Task Appropriateness

The test conditions in our study modulated preplanned muscle action; they did not evoke action. However, our tapping task did yield non-verbal, rapid response to unpredictable changes, low action variance, in a defined time window. In future studies we shall explore other motor responses.

Summary

The evidence of a short-latency effect of Up and its dissociation from Down corroborates and extends findings from our previous study, revealing yet tighter travel latencies of upwards FC information from ear to muscles. To our knowledge this evidence is novel.

We hypothesized that an “express” ear-to-muscle route able to transmit FC information may exist, as rapid responses may be advantageous, even crucial. A potential “early” locus of auditory to motor mediation anteceding the cortex seems the inferior colliculus, where FC processing is advanced; descending motor ways could perhaps be “contacted” in its vicinity with an ear-to-muscle “message”. However, a latency of ca 160 ms from ear to muscle, as we show, does not preclude the ear-cortex-muscle loop. Finding a rapid asymmetrical effect of FC on motor action, is still intriguing, even if the “full” loop is at work.

The latencies we found may be task-dependent: effects were seen clearly when variance was low, namely when action was regular; for both the Acc and Flx that was in the later part of beats. Earlier effects could perhaps surface if a task’s peak action occurred in earlier time frames.

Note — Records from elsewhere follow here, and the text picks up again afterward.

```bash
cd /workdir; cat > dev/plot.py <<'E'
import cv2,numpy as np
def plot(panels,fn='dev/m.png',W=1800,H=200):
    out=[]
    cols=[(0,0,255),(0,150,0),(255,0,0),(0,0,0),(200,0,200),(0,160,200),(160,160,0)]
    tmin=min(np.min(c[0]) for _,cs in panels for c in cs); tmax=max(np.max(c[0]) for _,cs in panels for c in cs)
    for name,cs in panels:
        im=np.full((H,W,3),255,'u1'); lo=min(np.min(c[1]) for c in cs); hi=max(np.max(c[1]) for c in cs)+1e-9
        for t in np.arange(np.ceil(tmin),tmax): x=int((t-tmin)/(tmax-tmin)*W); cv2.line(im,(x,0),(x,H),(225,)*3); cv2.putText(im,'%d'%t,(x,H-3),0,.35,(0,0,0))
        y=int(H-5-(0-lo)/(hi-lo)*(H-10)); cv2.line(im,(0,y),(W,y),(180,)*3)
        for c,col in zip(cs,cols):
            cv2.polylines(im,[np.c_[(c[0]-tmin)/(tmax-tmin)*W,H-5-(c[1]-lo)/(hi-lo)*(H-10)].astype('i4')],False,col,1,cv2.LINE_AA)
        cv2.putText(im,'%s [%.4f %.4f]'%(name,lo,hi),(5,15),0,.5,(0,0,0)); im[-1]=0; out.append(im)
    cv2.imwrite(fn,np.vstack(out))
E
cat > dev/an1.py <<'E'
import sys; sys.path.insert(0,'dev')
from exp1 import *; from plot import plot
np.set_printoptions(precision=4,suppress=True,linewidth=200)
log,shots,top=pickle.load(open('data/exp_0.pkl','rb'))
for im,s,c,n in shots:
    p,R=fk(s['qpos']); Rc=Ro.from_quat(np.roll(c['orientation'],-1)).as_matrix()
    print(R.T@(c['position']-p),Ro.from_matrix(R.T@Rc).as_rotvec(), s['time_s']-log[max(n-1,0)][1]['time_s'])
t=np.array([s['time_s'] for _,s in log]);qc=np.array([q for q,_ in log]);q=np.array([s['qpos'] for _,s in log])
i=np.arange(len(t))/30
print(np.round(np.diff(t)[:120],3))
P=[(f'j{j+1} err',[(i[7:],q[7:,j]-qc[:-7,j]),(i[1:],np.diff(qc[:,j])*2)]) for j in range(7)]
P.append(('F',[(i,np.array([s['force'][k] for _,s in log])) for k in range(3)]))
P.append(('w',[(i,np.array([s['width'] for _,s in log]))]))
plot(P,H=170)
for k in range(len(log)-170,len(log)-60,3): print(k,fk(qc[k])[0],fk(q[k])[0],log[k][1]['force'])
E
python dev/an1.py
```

To study embodied sound perception, which may possibly be relevant to higher functions as music or speech, we employed innovatively methods from other fields, using physiological indices – finger acceleration and EMG. In our next study, underway, we trace simultaneously both the auditory ear-to-cortex processing timeline (by ABR and EEG), and the arrival of FC information to the muscles (by action indices).

Acknowledgments

This experiment is part of the doctoral research of the first author. We thank the members of the doctoral committee Prof. Merav Ahissar, Prof. Zohar Eitan and Prof. Israel Nelken for their guidance. We thank Prof. Prut, head of the Neurobiology Lab at Hadassah medical school in the Ein Kerem campus of the Hebrew University of Jerusalem, for her cooperation, guidance, advice, and permission to use the lab. We thank Dan Valsky for his help in signal processing, and Dr. Nori Jacobi for his advice and encouragement.

Disclosure statement

No potential conflict of interest was reported by the authors.

Supplementary material

Supplemental data for this article can be accessed here.

Notes

1. The musicians were either professional musicians of the Jerusalem Symphony Orchestra, or students of advanced degrees at the Jerusalem Music Academy. However, the number of years of music education is an approximation, as it was not directly asked. In our next study, underway, the musician subjects, at similar ages, from the same millieu, reported in average 17.7 years of music practice (StD 5.9 y).

2. After experiment-wise correction, p = .082.

3. In the Results section, italicized square brackets denote relevant analyses and indices.

4. The p value for this interaction, .038, turns after experiment-wise correction to marginal (.056).